We use DC motor drivers because the ICs and microcontrollers are not capable of delivering current not more than 100 milliamps in general. The microcontrollers are smart but not strong; this module will add some muscles to Arduino, ICs and other microcontrollers to drive high power DC motors.
It can control 2 DC motors simultaneously up to 2 amps each or one stepper motor. We can control the speed using PWM and also its rotational direction of the motors.
This module is ideal for building robots and land moving projects such as toy cars.
Let’s see the technical details of L298N module.
Pin description:
· On the left hand side there are OUT1 and OUT2 port, which is for connecting DC motor. Similarly, OUT3 and OUT4 for another DC motor.
· ENA and ENB are enable pins, by connecting ENA to high or +5V; it enables the port OUT1 and OUT2. If you connect the ENA pin to low or ground, it disables the OUT1 and OUT2. Similarly, for ENB and OUT3 and OUT4.
· IN1 to IN4 are the input pins which will be connected to Arduino. If you input IN1 +Ve and IN2 –Ve from microcontroller or manually, the OUT1 turns high and OUT2 turns low, thus we can drive motor.
· If you input IN3 high, OUT4 turns high and if you input IN4 low OUT3 turns low, now we can drive another motor.
· If you want to reverse the rotational direction of the motor just reverse IN1 and IN2 polarity, similarly for IN3 and IN4.
· By applying PWM signal to ENA and ENB you can control the speed of the motors on two different output ports.
· The board can accept from 7 to 12V nominally. You can input power at +12V terminal and ground to 0V.
· The +5V terminal is OUTPUT which can be used to power Arduino or any other module if needed.
Jumpers:
There are three jumper pins; you can scroll up see the illustrated image.

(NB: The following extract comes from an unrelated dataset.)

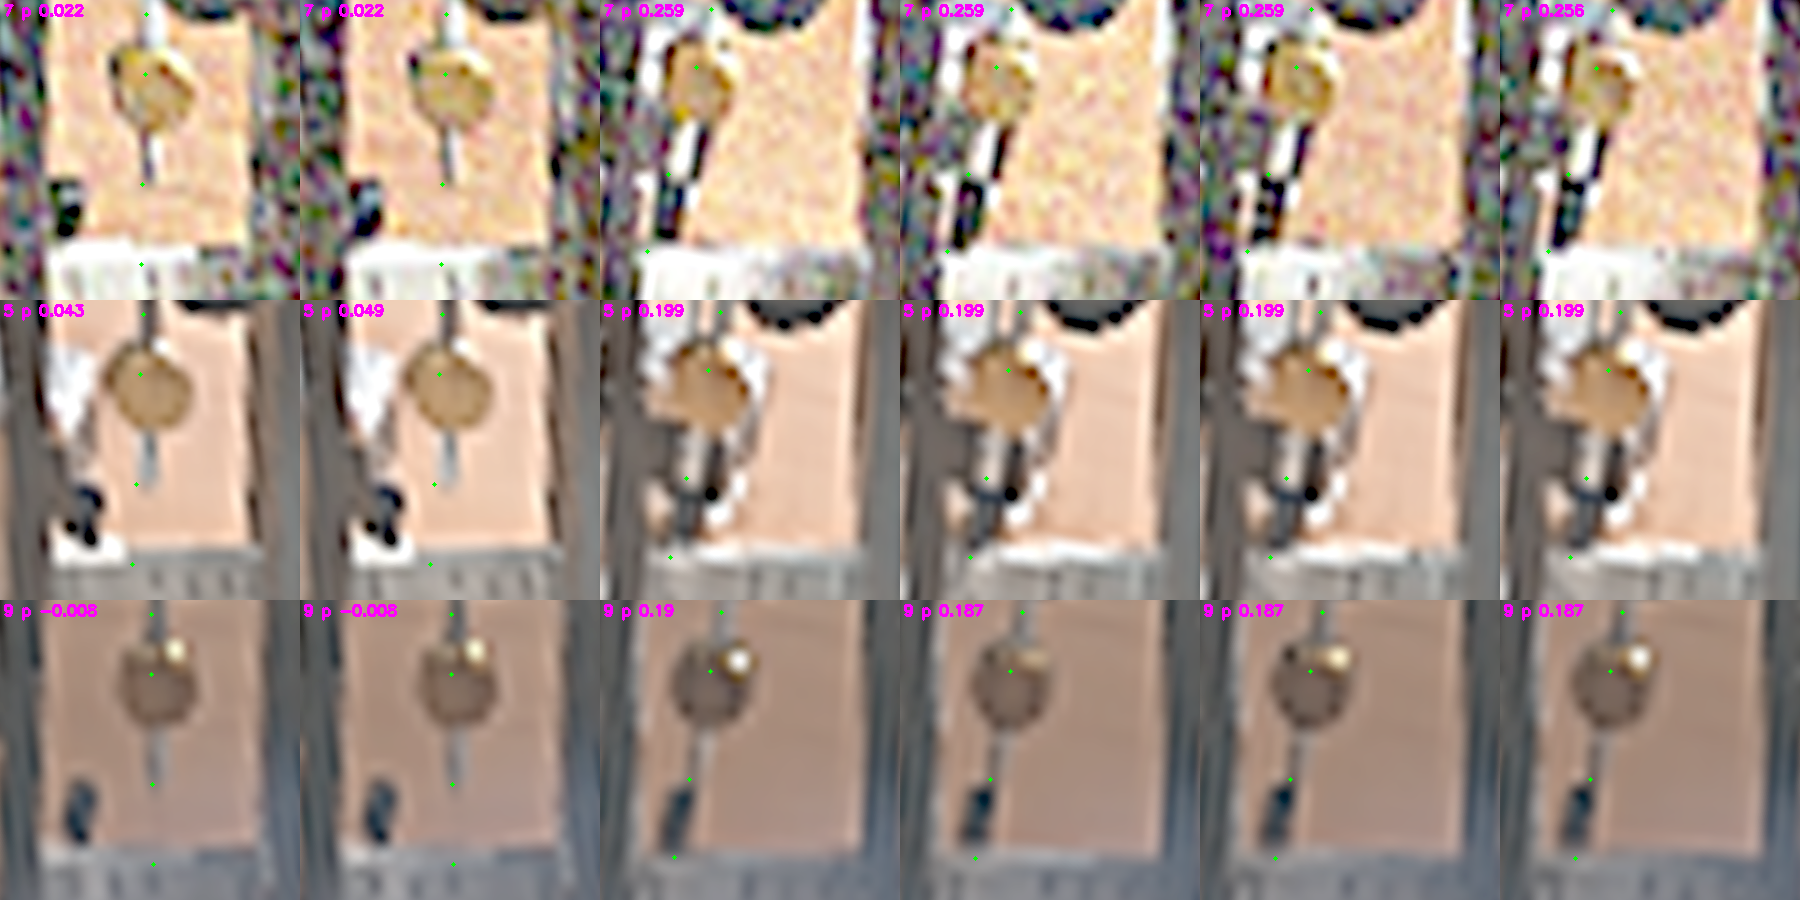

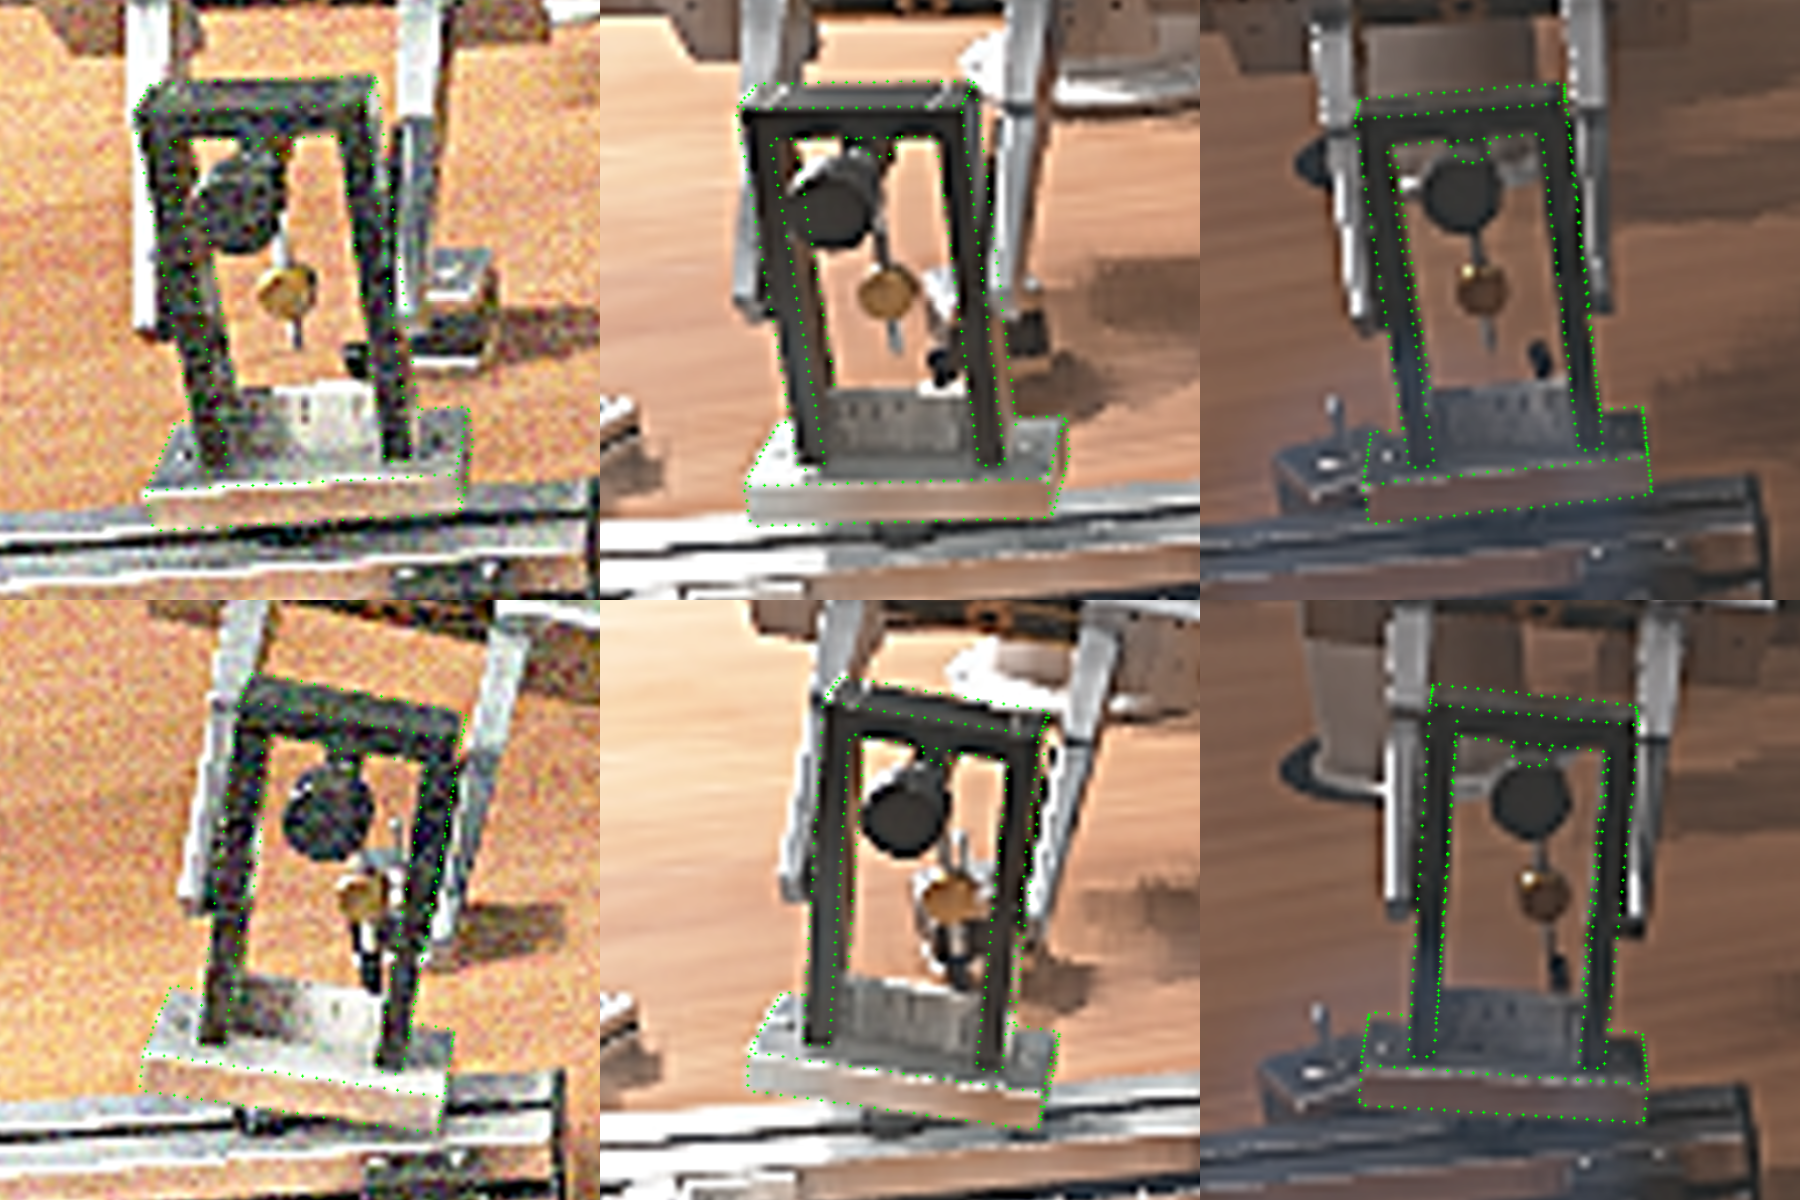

All the jumpers will be connected initially; remove or keep the jumper depending on your need.
Jumper 1 (see illustrated image):
· If you’re motor need more than 12V supply you have to disconnect the jumper 1 and apply desired voltage (maximum 35V) at 12v terminal. Bring another 5V supply and input at +5V terminal. Yes, you have to input 5V if you need to apply more than 12V (when jumper 1 is removed).
· The 5V input is for proper functioning of the IC, since removing the jumper will disable the in-built 5v regulator and protect from higher input voltage from 12v terminal.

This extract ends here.